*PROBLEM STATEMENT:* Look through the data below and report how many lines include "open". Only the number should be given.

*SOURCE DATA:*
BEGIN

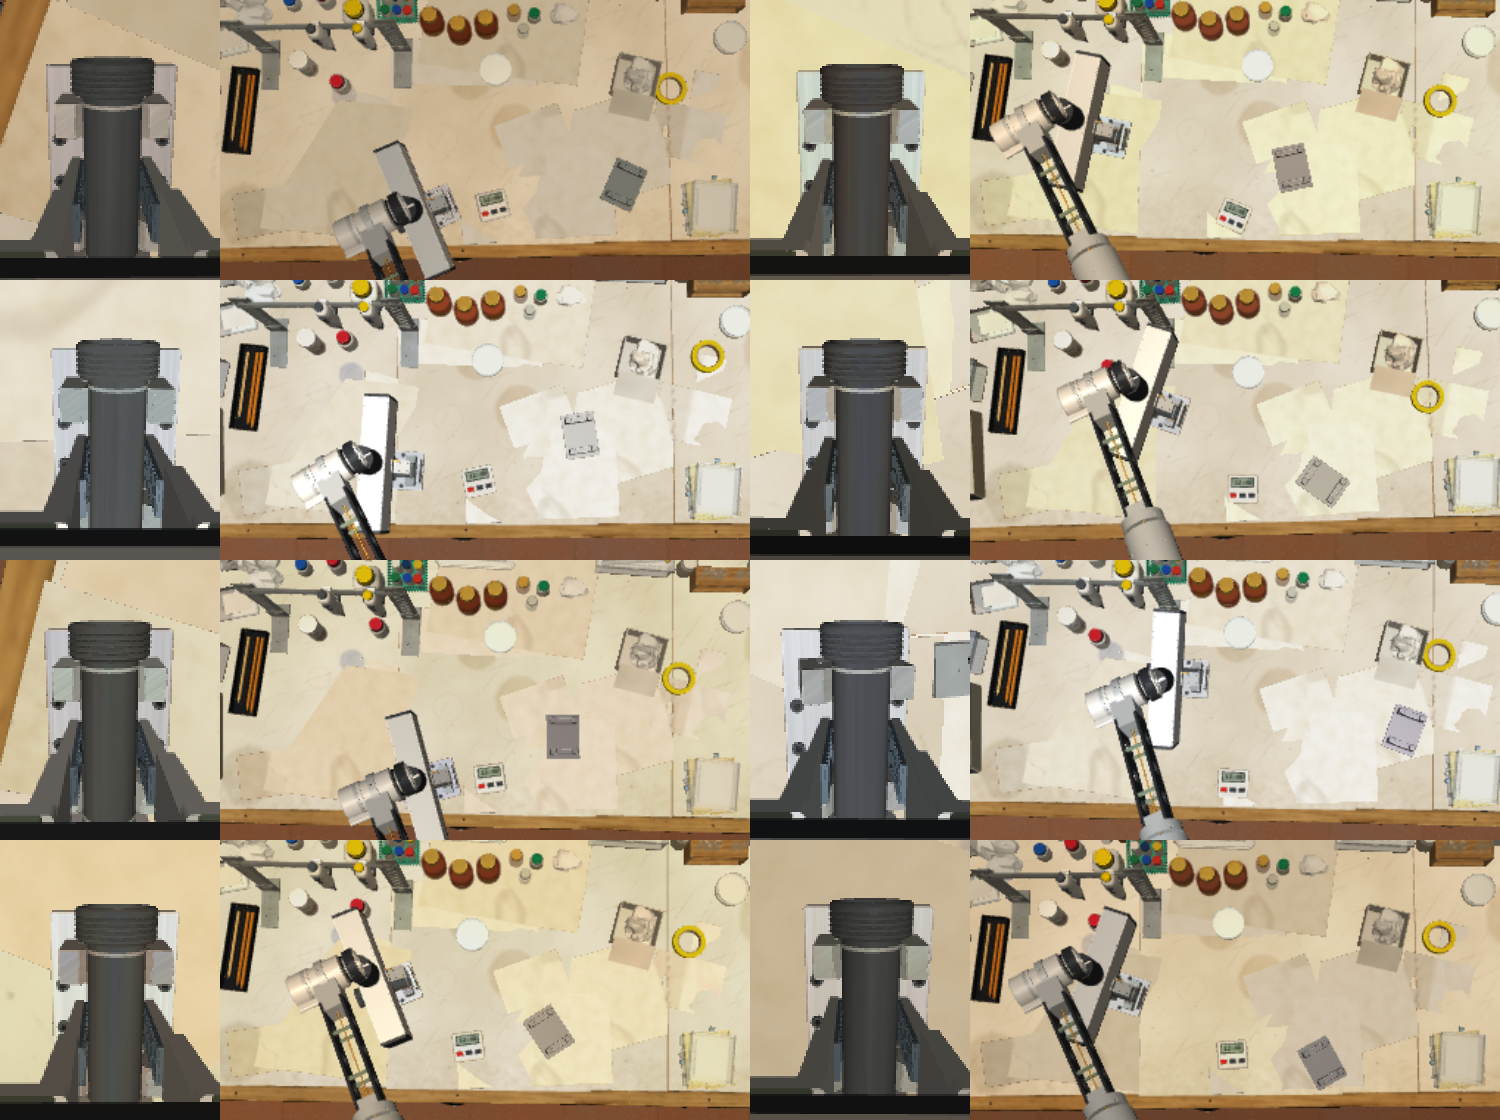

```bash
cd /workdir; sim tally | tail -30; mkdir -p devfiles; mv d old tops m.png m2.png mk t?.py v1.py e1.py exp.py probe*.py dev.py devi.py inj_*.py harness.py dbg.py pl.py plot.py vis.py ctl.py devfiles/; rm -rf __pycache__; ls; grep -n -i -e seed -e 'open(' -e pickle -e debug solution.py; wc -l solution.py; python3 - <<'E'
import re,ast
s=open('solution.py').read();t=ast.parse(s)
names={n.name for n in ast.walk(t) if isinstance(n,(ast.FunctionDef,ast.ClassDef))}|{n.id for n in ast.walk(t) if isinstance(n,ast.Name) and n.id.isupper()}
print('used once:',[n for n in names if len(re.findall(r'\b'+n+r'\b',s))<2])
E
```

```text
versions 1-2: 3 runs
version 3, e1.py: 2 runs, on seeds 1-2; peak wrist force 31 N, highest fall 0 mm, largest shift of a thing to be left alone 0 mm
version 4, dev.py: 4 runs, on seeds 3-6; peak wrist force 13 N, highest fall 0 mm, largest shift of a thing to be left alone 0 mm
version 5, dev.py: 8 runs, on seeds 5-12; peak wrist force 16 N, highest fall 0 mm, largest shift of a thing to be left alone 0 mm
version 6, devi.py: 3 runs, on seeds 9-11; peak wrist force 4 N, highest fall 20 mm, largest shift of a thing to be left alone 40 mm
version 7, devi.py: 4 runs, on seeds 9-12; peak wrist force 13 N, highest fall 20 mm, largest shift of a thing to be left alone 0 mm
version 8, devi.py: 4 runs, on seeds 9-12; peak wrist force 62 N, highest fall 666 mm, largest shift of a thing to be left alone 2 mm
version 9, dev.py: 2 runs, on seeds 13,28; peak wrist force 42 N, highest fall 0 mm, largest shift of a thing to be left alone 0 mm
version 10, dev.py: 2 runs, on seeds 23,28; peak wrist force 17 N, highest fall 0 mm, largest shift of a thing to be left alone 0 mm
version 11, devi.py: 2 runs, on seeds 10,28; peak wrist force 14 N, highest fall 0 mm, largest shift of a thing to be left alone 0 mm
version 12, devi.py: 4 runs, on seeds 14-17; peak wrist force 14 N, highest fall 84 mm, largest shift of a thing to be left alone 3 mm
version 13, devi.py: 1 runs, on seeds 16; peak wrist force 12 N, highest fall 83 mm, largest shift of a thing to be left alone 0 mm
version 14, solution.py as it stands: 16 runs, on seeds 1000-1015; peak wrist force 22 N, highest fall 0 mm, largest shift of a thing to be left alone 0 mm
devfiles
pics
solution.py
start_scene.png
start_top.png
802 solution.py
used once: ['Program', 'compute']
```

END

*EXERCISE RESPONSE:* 2